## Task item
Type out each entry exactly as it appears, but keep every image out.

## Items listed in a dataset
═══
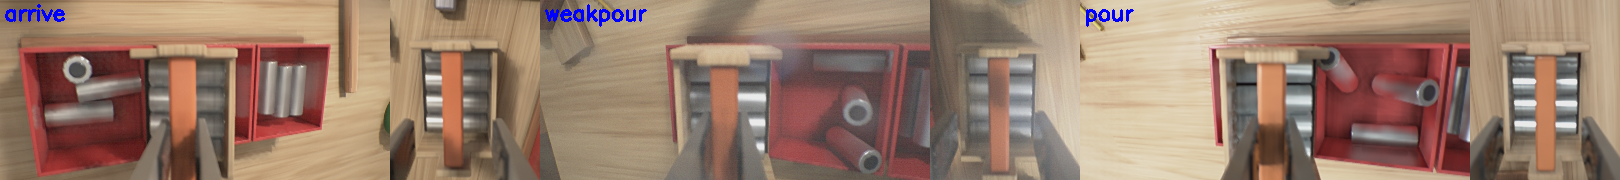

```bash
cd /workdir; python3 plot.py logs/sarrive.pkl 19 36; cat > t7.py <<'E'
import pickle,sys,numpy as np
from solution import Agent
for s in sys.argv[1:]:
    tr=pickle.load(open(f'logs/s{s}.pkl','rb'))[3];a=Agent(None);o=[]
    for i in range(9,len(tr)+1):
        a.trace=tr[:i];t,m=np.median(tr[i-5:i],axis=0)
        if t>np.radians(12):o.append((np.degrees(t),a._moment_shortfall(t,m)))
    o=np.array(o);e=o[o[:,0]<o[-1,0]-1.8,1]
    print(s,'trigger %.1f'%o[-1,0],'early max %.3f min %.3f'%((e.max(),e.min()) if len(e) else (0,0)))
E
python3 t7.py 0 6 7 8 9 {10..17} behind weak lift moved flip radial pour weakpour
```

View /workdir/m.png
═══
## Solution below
```bash
cd /workdir; python3 plot.py logs/sarrive.pkl 19 36; cat > t7.py <<'E'
import pickle,sys,numpy as np
from solution import Agent
for s in sys.argv[1:]:
    tr=pickle.load(open(f'logs/s{s}.pkl','rb'))[3];a=Agent(None);o=[]
    for i in range(9,len(tr)+1):
        a.trace=tr[:i];t,m=np.median(tr[i-5:i],axis=0)
        if t>np.radians(12):o.append((np.degrees(t),a._moment_shortfall(t,m)))
    o=np.array(o);e=o[o[:,0]<o[-1,0]-1.8,1]
    print(s,'trigger %.1f'%o[-1,0],'early max %.3f min %.3f'%((e.max(),e.min()) if len(e) else (0,0)))
E
python3 t7.py 0 6 7 8 9 {10..17} behind weak lift moved flip radial pour weakpour
```

View /workdir/m.png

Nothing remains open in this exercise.